Greg joined the United Nations Secretariat, where he served for over 16 years and was responsible for the Freedom from Hunger campaign in Australia and New Zealand and for the negotiation of a treaty between the United Nations and Japan for the employment of Japanese nationals in the UN Secretariat. He served four years as Treasurer of the United Nations International School Council. He returned to Australia in 1969 and became the first Commissioner for Consumer Affairs and the first Commissioner for Trade Practices, a dual appointment. Greg became senior manager with the British Tobacco Company and occupied directorships with WD & HO Wills and Amalgamated Films. From 1978 to 1981 Greg was the general secretary of the New South Wales Liberal Party. He spent some time with the Association of Independent Schools and then was Director-General of the Institute of Directors in Australia until his retirement in 1991.

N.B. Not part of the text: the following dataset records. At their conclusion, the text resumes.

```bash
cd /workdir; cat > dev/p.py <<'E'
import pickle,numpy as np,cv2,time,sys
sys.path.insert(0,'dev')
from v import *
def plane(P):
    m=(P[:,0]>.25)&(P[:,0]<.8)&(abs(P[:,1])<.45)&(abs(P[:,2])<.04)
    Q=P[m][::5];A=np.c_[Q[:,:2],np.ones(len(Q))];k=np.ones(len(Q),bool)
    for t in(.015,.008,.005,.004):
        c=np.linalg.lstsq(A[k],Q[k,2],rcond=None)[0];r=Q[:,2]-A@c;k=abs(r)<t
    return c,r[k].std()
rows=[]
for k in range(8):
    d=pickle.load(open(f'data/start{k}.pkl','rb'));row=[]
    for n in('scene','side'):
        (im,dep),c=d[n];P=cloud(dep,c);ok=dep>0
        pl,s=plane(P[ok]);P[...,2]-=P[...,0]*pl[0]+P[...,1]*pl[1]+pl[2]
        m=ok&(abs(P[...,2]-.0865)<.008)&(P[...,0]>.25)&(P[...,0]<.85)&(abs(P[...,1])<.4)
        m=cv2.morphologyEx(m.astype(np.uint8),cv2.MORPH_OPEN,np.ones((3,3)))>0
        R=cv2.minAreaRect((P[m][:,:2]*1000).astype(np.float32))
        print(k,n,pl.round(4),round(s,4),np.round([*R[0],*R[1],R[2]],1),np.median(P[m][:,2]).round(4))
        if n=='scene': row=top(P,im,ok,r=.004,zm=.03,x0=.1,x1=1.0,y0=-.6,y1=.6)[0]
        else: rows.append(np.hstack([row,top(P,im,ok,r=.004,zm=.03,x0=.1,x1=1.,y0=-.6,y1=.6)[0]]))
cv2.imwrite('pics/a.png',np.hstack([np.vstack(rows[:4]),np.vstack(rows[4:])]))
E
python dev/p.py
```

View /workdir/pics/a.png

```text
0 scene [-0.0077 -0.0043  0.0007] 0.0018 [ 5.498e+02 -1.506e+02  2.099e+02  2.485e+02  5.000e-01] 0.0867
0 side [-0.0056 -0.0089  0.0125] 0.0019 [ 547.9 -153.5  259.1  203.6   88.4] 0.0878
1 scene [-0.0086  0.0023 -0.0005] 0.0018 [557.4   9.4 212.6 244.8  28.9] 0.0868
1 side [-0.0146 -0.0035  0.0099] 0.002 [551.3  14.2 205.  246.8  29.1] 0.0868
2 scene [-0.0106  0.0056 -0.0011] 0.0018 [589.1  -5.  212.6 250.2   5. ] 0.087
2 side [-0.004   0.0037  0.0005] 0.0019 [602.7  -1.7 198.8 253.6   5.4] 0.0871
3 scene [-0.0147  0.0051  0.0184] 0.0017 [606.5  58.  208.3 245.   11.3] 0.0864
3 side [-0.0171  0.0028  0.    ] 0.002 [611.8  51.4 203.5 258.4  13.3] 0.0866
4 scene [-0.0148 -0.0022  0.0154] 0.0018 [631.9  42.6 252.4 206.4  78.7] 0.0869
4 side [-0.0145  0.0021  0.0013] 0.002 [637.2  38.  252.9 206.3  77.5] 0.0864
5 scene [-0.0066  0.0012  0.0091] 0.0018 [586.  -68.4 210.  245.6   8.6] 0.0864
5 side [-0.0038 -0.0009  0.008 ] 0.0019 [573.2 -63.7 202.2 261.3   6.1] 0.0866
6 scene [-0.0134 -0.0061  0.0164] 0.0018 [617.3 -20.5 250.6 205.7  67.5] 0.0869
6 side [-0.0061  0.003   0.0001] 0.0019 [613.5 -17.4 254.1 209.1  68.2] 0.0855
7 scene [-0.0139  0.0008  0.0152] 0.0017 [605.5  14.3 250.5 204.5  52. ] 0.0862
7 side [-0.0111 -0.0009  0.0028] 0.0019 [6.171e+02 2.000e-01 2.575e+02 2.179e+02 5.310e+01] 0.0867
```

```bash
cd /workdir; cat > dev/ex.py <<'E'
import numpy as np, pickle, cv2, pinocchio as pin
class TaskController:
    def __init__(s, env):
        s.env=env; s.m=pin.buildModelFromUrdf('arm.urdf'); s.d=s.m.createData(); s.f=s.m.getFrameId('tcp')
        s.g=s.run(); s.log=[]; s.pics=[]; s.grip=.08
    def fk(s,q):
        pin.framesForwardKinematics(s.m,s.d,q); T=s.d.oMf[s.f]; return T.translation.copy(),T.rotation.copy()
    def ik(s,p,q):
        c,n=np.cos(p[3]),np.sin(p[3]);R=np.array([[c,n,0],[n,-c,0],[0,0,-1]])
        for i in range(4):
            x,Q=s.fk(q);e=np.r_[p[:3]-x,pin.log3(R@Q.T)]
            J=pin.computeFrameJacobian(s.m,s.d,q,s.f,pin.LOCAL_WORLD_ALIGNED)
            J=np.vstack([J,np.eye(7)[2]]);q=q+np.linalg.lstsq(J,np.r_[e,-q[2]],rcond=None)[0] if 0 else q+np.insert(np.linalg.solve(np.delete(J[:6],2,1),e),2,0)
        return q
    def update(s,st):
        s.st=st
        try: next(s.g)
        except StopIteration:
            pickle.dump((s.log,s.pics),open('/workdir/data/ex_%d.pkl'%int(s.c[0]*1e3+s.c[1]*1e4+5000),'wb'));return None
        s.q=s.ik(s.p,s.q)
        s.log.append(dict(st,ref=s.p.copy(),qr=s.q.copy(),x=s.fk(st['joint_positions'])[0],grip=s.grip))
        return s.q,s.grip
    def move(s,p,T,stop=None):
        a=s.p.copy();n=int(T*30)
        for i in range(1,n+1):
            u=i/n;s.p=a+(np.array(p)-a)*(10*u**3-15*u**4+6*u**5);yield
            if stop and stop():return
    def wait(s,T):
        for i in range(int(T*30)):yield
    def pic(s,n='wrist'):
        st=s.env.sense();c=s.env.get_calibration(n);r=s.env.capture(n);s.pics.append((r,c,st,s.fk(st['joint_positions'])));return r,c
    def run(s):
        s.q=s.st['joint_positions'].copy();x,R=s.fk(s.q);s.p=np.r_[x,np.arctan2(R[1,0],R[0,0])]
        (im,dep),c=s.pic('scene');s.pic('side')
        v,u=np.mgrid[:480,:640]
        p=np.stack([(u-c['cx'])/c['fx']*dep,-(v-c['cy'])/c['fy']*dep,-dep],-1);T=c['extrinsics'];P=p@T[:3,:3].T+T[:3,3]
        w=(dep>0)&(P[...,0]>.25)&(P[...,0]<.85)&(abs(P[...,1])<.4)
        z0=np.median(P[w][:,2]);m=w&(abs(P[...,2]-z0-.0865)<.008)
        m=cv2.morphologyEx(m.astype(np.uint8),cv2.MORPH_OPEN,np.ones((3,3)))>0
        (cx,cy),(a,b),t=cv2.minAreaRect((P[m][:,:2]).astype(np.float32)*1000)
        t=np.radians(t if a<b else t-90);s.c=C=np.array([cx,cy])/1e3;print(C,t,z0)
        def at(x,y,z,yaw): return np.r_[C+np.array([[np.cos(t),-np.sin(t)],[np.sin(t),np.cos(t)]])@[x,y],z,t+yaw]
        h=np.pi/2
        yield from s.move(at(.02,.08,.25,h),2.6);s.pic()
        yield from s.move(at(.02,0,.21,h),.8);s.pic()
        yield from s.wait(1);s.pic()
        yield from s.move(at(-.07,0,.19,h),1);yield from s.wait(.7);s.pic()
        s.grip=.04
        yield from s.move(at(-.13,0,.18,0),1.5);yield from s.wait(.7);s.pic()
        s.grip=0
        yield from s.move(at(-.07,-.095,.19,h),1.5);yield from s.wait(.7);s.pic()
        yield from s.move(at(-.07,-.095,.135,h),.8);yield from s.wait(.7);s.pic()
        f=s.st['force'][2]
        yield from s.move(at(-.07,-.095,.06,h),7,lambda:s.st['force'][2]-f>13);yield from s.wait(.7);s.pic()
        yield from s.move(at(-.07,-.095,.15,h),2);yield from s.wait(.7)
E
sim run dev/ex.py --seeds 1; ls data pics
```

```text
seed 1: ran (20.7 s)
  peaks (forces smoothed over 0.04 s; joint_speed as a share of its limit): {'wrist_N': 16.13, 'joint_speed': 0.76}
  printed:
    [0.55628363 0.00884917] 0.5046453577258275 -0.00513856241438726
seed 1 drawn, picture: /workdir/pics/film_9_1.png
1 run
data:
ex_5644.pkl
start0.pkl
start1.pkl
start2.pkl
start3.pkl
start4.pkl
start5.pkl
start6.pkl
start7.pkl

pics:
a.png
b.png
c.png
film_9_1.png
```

He had a distinguished career as Commissioner of the Local Government Grants Commission and Convenor of the Law Foundation of New South Wales. Greg was heavily involved in community activities. He enjoyed coaching and refereeing rugby union and was very much involved in the Catholic Church, golf, the RSL and the North Sydney Area Health Board and was a councillor on Willoughby Shire Council, including two years as mayor. Greg Bartels contributed to many organisations and the community over a long time.
Greg passed away on 7 May—last month. That is a sad passing for his family. In about 1955 Greg married his lovely wife, Jill, who, sadly, passed away about eight years ago. They had four daughters—the eldest, Kerry Chikarovski, a well-known character in the Australian media and politics. The next was Robyn, a lovely girl, and, sadly, just a few months ago I attended Robyn's funeral. She fell victim to that terrible disease pancreatic cancer. And there is Julianne and the youngest daughter, Michelle. When you meet Michelle you never forget her, for her sapphire-blue eyes. They were a great family, and Greg was a great Australian. He worked hard, studied hard, gave to his community and served his country in defence of our nation. Recently he underwent several operations. The first one had gone pretty well just a few months ago, but that was not the case in the end, and after about three lots of surgery I think Greg just adopted the attitude of, 'Well, it's time to go and meet up with Jill again.' He was a good Australian who was a great husband, a great community man and a good father, and his legacy will live on for many, many years. I pay tribute to you, Greg Bartels, for what you did for our nation.